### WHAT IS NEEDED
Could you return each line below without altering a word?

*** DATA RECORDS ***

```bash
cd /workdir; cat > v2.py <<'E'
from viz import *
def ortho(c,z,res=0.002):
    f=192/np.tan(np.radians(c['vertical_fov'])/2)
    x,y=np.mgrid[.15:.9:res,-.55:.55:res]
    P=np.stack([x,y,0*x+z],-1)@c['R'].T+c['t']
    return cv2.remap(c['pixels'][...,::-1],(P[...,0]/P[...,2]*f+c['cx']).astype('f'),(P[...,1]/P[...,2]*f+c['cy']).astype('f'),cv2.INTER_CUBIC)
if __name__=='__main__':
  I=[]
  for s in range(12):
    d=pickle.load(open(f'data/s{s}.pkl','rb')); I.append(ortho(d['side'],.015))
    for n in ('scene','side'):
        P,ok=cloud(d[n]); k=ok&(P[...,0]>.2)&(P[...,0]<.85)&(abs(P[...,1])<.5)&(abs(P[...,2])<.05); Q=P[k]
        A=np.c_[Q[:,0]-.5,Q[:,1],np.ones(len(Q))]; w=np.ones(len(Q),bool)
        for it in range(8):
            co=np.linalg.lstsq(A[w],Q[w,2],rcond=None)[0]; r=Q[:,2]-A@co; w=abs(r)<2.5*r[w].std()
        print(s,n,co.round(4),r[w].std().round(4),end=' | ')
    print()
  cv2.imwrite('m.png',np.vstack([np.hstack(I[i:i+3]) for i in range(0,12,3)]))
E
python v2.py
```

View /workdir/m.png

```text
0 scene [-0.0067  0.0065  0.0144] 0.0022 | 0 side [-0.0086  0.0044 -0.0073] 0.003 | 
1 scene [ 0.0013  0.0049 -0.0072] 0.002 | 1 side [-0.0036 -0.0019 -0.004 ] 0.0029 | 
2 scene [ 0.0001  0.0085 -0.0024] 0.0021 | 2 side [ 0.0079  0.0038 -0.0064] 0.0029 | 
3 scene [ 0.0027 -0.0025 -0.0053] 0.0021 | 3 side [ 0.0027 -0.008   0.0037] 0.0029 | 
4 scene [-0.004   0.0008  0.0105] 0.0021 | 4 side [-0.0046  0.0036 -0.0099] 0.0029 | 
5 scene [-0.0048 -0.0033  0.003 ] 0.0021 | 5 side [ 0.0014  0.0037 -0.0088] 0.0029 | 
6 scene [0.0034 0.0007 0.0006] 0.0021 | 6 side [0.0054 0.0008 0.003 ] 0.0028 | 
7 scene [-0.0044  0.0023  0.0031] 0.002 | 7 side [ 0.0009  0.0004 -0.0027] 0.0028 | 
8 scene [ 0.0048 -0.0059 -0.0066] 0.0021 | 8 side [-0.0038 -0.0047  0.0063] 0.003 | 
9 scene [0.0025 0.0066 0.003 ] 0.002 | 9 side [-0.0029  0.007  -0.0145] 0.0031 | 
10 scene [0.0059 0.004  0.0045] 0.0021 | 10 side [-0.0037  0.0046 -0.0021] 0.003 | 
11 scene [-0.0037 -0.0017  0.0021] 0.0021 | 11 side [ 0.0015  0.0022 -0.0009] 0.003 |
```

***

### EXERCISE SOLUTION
```bash
cd /workdir; cat > v2.py <<'E'
from viz import *
def ortho(c,z,res=0.002):
    f=192/np.tan(np.radians(c['vertical_fov'])/2)
    x,y=np.mgrid[.15:.9:res,-.55:.55:res]
    P=np.stack([x,y,0*x+z],-1)@c['R'].T+c['t']
    return cv2.remap(c['pixels'][...,::-1],(P[...,0]/P[...,2]*f+c['cx']).astype('f'),(P[...,1]/P[...,2]*f+c['cy']).astype('f'),cv2.INTER_CUBIC)
if __name__=='__main__':
  I=[]
  for s in range(12):
    d=pickle.load(open(f'data/s{s}.pkl','rb')); I.append(ortho(d['side'],.015))
    for n in ('scene','side'):
        P,ok=cloud(d[n]); k=ok&(P[...,0]>.2)&(P[...,0]<.85)&(abs(P[...,1])<.5)&(abs(P[...,2])<.05); Q=P[k]
        A=np.c_[Q[:,0]-.5,Q[:,1],np.ones(len(Q))]; w=np.ones(len(Q),bool)
        for it in range(8):
            co=np.linalg.lstsq(A[w],Q[w,2],rcond=None)[0]; r=Q[:,2]-A@co; w=abs(r)<2.5*r[w].std()
        print(s,n,co.round(4),r[w].std().round(4),end=' | ')
    print()
  cv2.imwrite('m.png',np.vstack([np.hstack(I[i:i+3]) for i in range(0,12,3)]))
E
python v2.py
```

View /workdir/m.png

```text
0 scene [-0.0067  0.0065  0.0144] 0.0022 | 0 side [-0.0086  0.0044 -0.0073] 0.003 | 
1 scene [ 0.0013  0.0049 -0.0072] 0.002 | 1 side [-0.0036 -0.0019 -0.004 ] 0.0029 | 
2 scene [ 0.0001  0.0085 -0.0024] 0.0021 | 2 side [ 0.0079  0.0038 -0.0064] 0.0029 | 
3 scene [ 0.0027 -0.0025 -0.0053] 0.0021 | 3 side [ 0.0027 -0.008   0.0037] 0.0029 | 
4 scene [-0.004   0.0008  0.0105] 0.0021 | 4 side [-0.0046  0.0036 -0.0099] 0.0029 | 
5 scene [-0.0048 -0.0033  0.003 ] 0.0021 | 5 side [ 0.0014  0.0037 -0.0088] 0.0029 | 
6 scene [0.0034 0.0007 0.0006] 0.0021 | 6 side [0.0054 0.0008 0.003 ] 0.0028 | 
7 scene [-0.0044  0.0023  0.0031] 0.002 | 7 side [ 0.0009  0.0004 -0.0027] 0.0028 | 
8 scene [ 0.0048 -0.0059 -0.0066] 0.0021 | 8 side [-0.0038 -0.0047  0.0063] 0.003 | 
9 scene [0.0025 0.0066 0.003 ] 0.002 | 9 side [-0.0029  0.007  -0.0145] 0.0031 | 
10 scene [0.0059 0.004  0.0045] 0.0021 | 10 side [-0.0037  0.0046 -0.0021] 0.003 | 
11 scene [-0.0037 -0.0017  0.0021] 0.0021 | 11 side [ 0.0015  0.0022 -0.0009] 0.003 |
```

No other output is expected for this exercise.